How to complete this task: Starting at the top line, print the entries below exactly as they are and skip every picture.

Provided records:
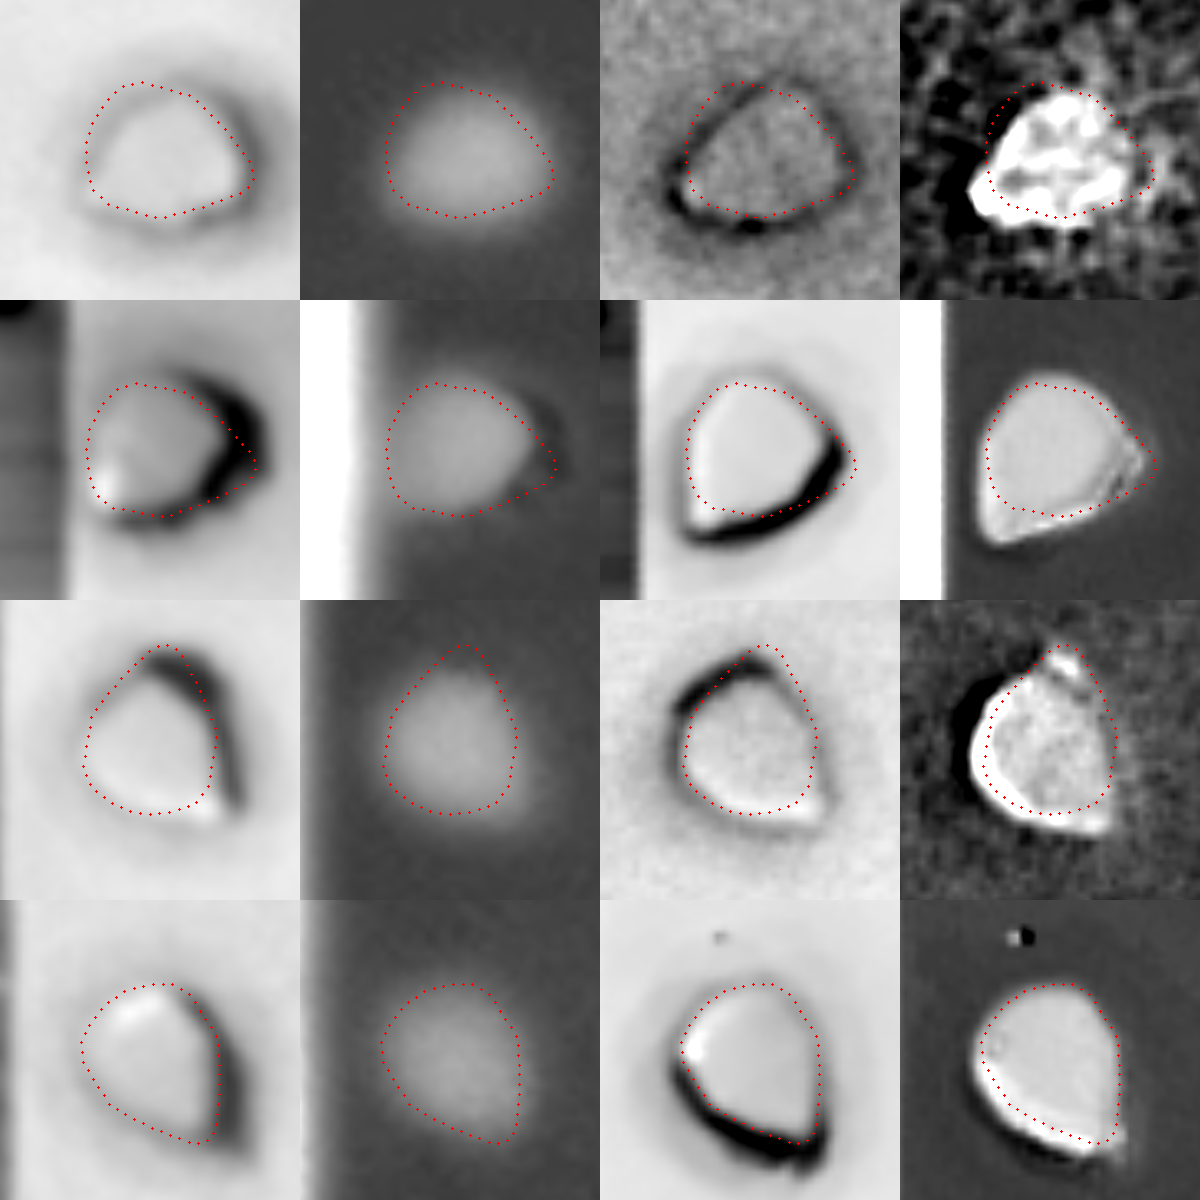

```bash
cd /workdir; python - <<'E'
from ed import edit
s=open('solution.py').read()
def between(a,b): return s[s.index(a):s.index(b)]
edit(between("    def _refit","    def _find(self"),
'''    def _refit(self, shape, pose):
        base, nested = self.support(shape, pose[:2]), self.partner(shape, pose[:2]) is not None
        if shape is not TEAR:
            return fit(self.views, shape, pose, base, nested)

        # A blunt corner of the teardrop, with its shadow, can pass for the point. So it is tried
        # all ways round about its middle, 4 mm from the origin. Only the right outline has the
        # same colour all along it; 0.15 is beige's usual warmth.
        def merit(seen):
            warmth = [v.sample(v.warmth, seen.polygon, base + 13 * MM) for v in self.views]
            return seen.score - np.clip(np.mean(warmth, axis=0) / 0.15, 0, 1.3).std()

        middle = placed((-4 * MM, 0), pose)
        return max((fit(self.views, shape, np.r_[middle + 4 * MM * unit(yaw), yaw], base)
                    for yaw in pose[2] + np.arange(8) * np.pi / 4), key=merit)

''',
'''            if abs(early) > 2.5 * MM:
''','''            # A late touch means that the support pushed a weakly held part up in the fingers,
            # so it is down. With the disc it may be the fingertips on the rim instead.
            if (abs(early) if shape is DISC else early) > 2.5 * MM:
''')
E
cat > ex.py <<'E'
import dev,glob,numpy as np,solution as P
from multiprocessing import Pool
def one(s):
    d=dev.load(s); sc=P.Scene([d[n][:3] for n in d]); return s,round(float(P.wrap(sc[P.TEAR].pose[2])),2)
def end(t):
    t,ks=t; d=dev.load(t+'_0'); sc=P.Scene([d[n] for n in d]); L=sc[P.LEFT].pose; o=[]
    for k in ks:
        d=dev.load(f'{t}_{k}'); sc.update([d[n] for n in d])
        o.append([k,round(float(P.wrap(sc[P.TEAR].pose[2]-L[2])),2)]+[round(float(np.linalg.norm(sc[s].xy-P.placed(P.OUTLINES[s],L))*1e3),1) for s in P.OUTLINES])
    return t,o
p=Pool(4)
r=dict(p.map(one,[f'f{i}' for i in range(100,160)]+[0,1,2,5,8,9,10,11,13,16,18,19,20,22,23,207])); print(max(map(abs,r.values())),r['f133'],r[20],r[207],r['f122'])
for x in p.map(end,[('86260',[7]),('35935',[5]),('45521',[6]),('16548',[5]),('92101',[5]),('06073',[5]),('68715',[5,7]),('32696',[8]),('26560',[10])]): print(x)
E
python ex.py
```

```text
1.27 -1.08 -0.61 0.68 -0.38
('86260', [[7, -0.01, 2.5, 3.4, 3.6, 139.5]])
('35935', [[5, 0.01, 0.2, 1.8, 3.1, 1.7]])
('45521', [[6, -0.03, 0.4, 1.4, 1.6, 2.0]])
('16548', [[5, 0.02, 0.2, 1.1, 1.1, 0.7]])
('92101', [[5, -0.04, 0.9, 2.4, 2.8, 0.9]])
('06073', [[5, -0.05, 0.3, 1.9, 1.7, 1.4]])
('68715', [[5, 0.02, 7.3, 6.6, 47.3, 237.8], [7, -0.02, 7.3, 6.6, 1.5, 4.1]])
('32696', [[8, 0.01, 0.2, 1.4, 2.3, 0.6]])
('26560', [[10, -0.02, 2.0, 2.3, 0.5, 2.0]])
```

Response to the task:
```bash
cd /workdir; python - <<'E'
from ed import edit
s=open('solution.py').read()
def between(a,b): return s[s.index(a):s.index(b)]
edit(between("    def _refit","    def _find(self"),
'''    def _refit(self, shape, pose):
        base, nested = self.support(shape, pose[:2]), self.partner(shape, pose[:2]) is not None
        if shape is not TEAR:
            return fit(self.views, shape, pose, base, nested)

        # A blunt corner of the teardrop, with its shadow, can pass for the point. So it is tried
        # all ways round about its middle, 4 mm from the origin. Only the right outline has the
        # same colour all along it; 0.15 is beige's usual warmth.
        def merit(seen):
            warmth = [v.sample(v.warmth, seen.polygon, base + 13 * MM) for v in self.views]
            return seen.score - np.clip(np.mean(warmth, axis=0) / 0.15, 0, 1.3).std()

        middle = placed((-4 * MM, 0), pose)
        return max((fit(self.views, shape, np.r_[middle + 4 * MM * unit(yaw), yaw], base)
                    for yaw in pose[2] + np.arange(8) * np.pi / 4), key=merit)

''',
'''            if abs(early) > 2.5 * MM:
''','''            # A late touch means that the support pushed a weakly held part up in the fingers,
            # so it is down. With the disc it may be the fingertips on the rim instead.
            if (abs(early) if shape is DISC else early) > 2.5 * MM:
''')
E
cat > ex.py <<'E'
import dev,glob,numpy as np,solution as P
from multiprocessing import Pool
def one(s):
    d=dev.load(s); sc=P.Scene([d[n][:3] for n in d]); return s,round(float(P.wrap(sc[P.TEAR].pose[2])),2)
def end(t):
    t,ks=t; d=dev.load(t+'_0'); sc=P.Scene([d[n] for n in d]); L=sc[P.LEFT].pose; o=[]
    for k in ks:
        d=dev.load(f'{t}_{k}'); sc.update([d[n] for n in d])
        o.append([k,round(float(P.wrap(sc[P.TEAR].pose[2]-L[2])),2)]+[round(float(np.linalg.norm(sc[s].xy-P.placed(P.OUTLINES[s],L))*1e3),1) for s in P.OUTLINES])
    return t,o
p=Pool(4)
r=dict(p.map(one,[f'f{i}' for i in range(100,160)]+[0,1,2,5,8,9,10,11,13,16,18,19,20,22,23,207])); print(max(map(abs,r.values())),r['f133'],r[20],r[207],r['f122'])
for x in p.map(end,[('86260',[7]),('35935',[5]),('45521',[6]),('16548',[5]),('92101',[5]),('06073',[5]),('68715',[5,7]),('32696',[8]),('26560',[10])]): print(x)
E
python ex.py
```

```text
1.27 -1.08 -0.61 0.68 -0.38
('86260', [[7, -0.01, 2.5, 3.4, 3.6, 139.5]])
('35935', [[5, 0.01, 0.2, 1.8, 3.1, 1.7]])
('45521', [[6, -0.03, 0.4, 1.4, 1.6, 2.0]])
('16548', [[5, 0.02, 0.2, 1.1, 1.1, 0.7]])
('92101', [[5, -0.04, 0.9, 2.4, 2.8, 0.9]])
('06073', [[5, -0.05, 0.3, 1.9, 1.7, 1.4]])
('68715', [[5, 0.02, 7.3, 6.6, 47.3, 237.8], [7, -0.02, 7.3, 6.6, 1.5, 4.1]])
('32696', [[8, 0.01, 0.2, 1.4, 2.3, 0.6]])
('26560', [[10, -0.02, 2.0, 2.3, 0.5, 2.0]])
```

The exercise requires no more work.